Ich mag an dieser Stelle voreilig urteilen, aber dennoch ist mein Eindruck, dass in den letzten Wochen eine gewisse Ruhe eingekehrt ist. Das hat damit zu tun, dass Linda Yaccarino als neue Chefin berufen worden ist und Elon sich tatsächlich mit der Idee anzufreunden scheint, ins zweite Glied zurückzutreten. Die erwähnte Episode des Podcasts führt einige Belege dafür an, dass all die Querelen auch an Elon nicht spurlos vorbeigegangen sind. Wie es aussieht, wenn er wieder aufgetankt hat und neue Ideen entwickelt, wissen wir allerdings nicht – ich traue diesem neuen Frieden daher nicht.

Zeit für eine Zwischenbilanz?

Es ist daher wahrscheinlich zu früh für ein Fazit, aber zumindest eine Art Zwischenbilanz sollte erlaubt sein. Für mich hat Twitter sehr gelitten. Es macht mich traurig, dass mein ehemals liebstes soziales Netzwerk derart den Bach heruntergegangen ist. Dass Musk mit Rechtsaussen-Republikaner Ron DeSantis gemeinsame Sache macht, um dessen Präsidentschaftskandidatur in einem gemeinsamen Twitter-Space ankündigt, ist völlig unhaltbar.

Natürlich dürfen Politiker solche sozialen Netzwerke für ihre eigenen Zwecke nutzen, solange sie sich in den Grenzen des Gesetzes bewegen. Aber der Besitzer eines solchen Medienunternehmens sollte ihnen dabei nicht das Händchen halten. Dass in seiner Rolle eine gewisse Neutralität gefordert ist, hat Elon nicht begriffen, und er wird es in diesem Leben auch nicht mehr begreifen.

«Für dich» ist eine ziemliche Kloake

Am neuen Twitter nervt mich am meisten die Für dich-Ansicht, in die ich immer wieder unabsichtlich hineinstolpere. Dort begegne ich ab und zu einem interessanten Tweet, aber hauptsächlich wird dort die Reichweite von Leuten verstärkt, die sich nicht durch differenzierte Argumentation, sondern durch Polemik, Aufwiegelung und teils auch Hetze auszeichnen. Das ist nicht der Marktplatz der Ideen, den Elon versprochen hat, sondern eine Arena der Spaltung, der Polarisierung, der Kulturkämpfe, Identitätspolitik und des Hasses. Damit hat Elon Musk nicht nur nichts aus den Fehlern von Facebook gelernt, er hat auch alle seine schönen Sonntagsreden Lügen gestraft.

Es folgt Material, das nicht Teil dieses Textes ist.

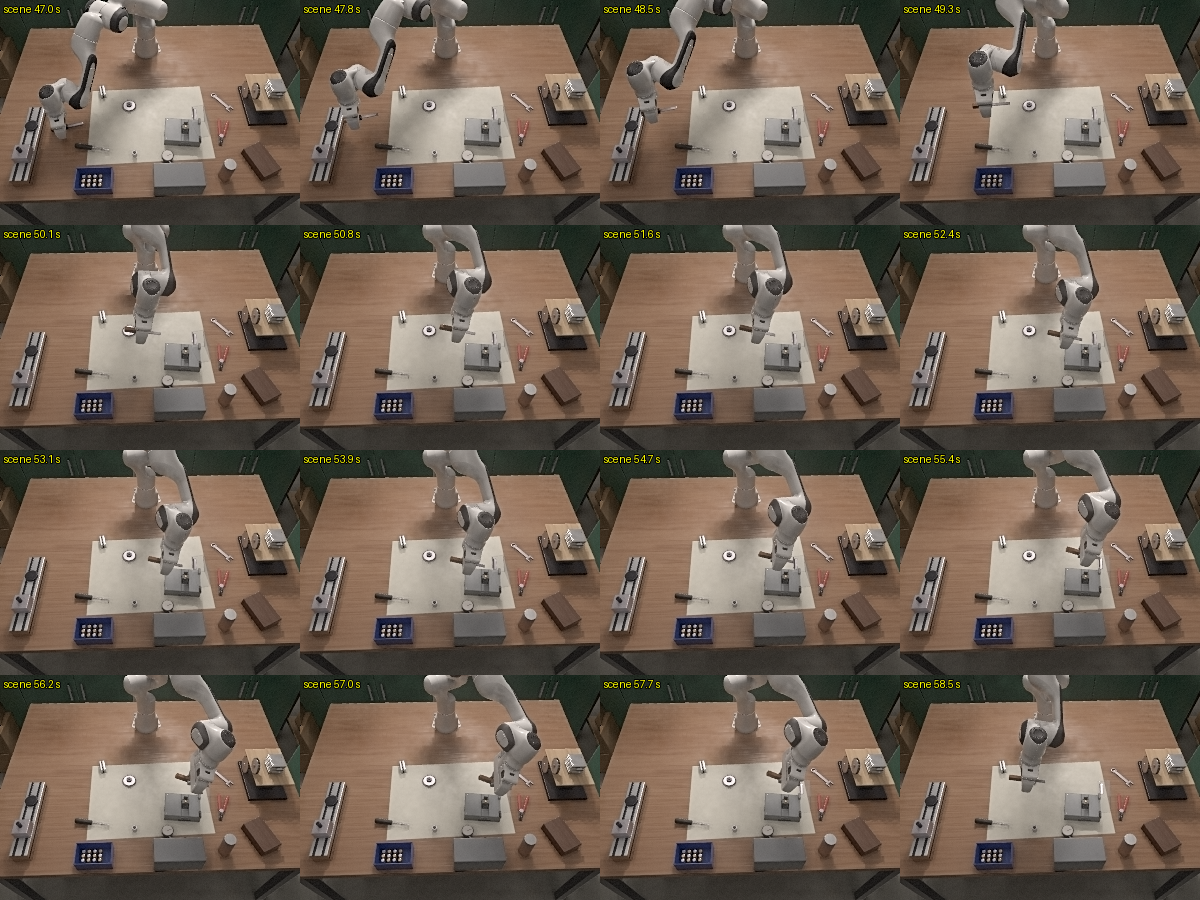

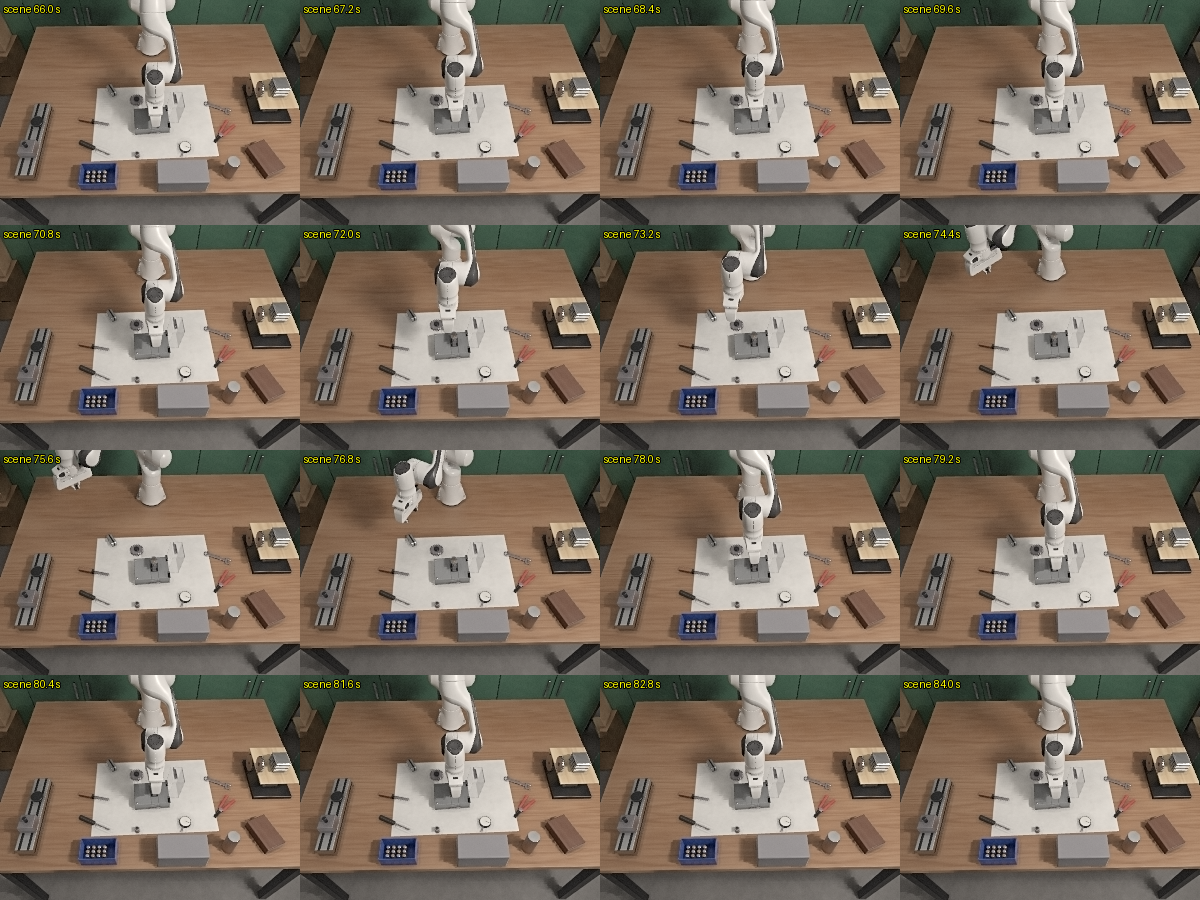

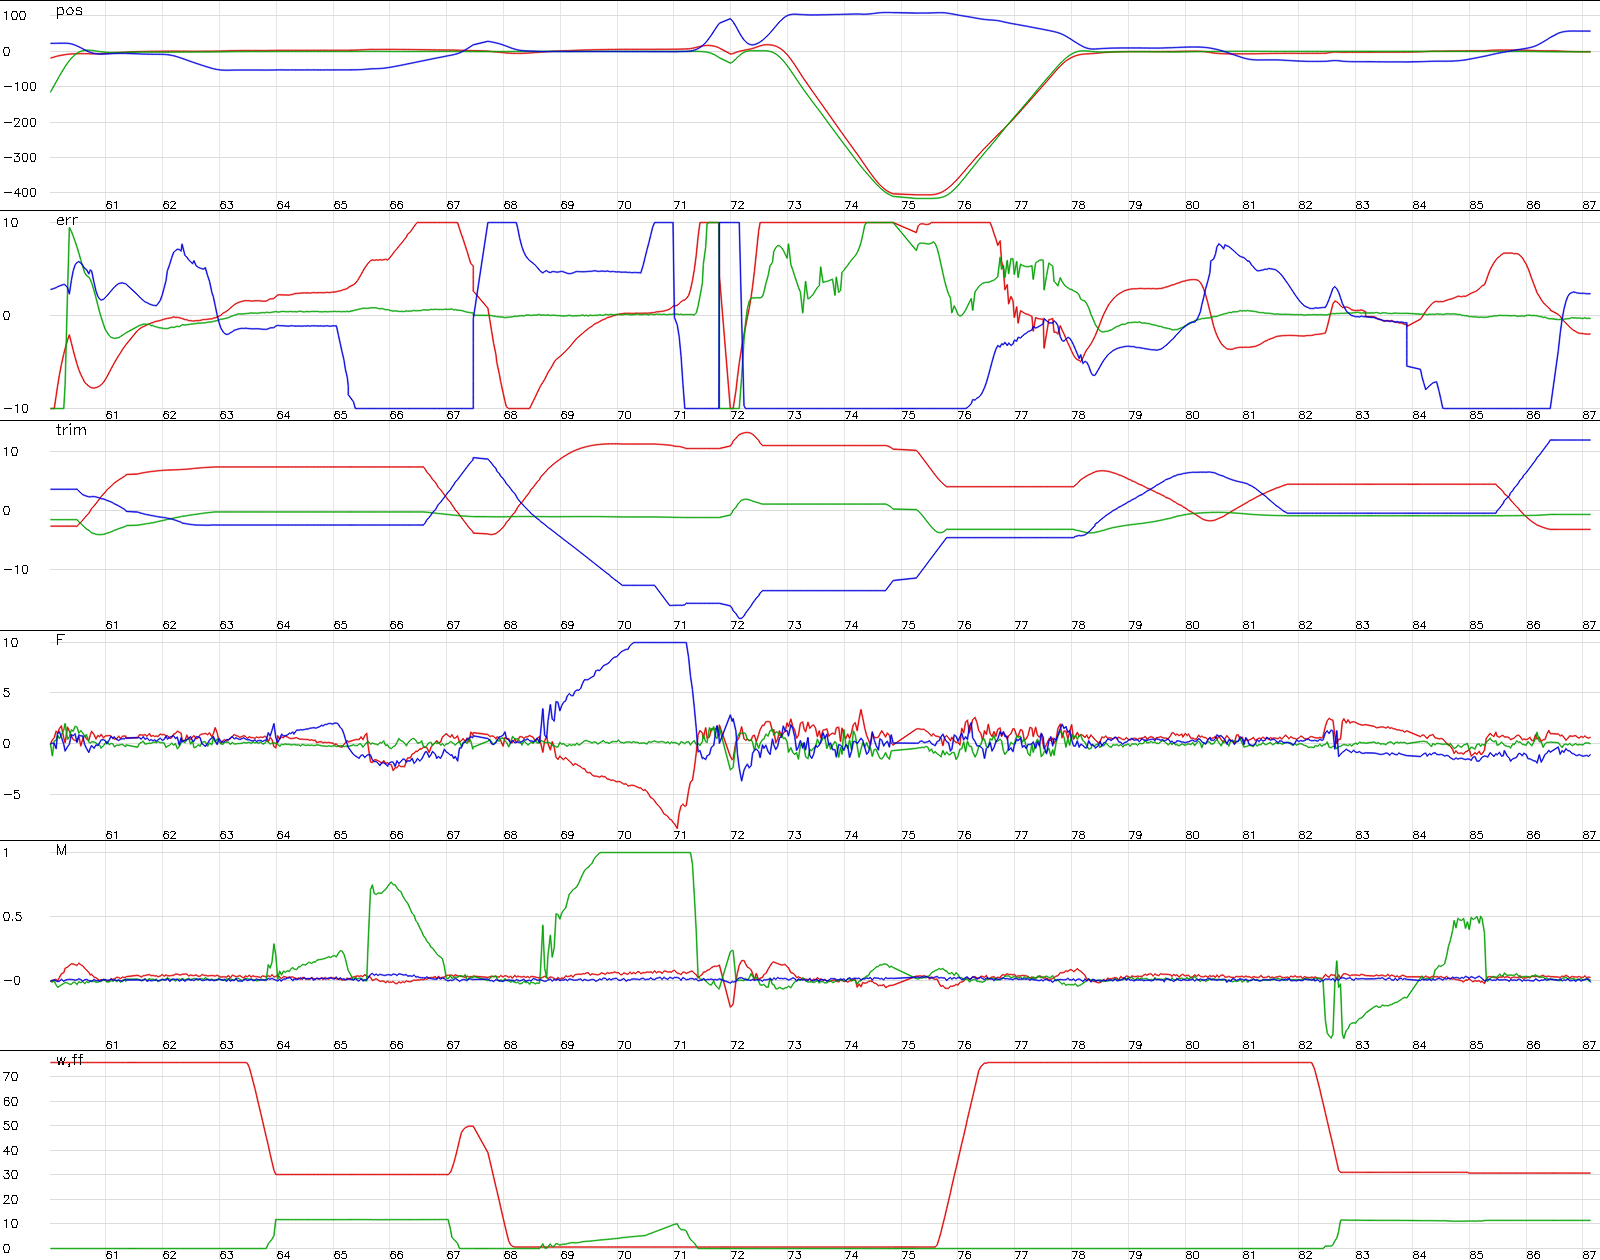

Ich werde deswegen Twitter nicht den Rücken kehren, wie ich es angeblich konsequenterweise tun müsste. Es gibt dort auch jetzt noch gute Leute, die, wie ich, Gründe haben, zu bleiben. Es kann sein, dass Twitter in der Bedeutungslosigkeit versinken würden, wenn sie alle weg wären. Vielleicht auch nicht. Und wollen wir uns einfach so geschlagen geben?

Eines bleibt jedenfalls: Die Firmengeschichte von Twitter ist ein Drama, wie es nur das Leben schreibt – und Elon Musk ein komisch-tragischer Bösewicht, wie ihn sich kaum ein Autor hätte ausdenken können.

Beitragsbild: Es tut mir leid, aber «Flipping the bird» heisst in Englisch, anders als auf Deutsch, leider tatsächlich, dass der Stinkefinger erhoben wird (Engin Akyurt, Unsplash-Lizenz).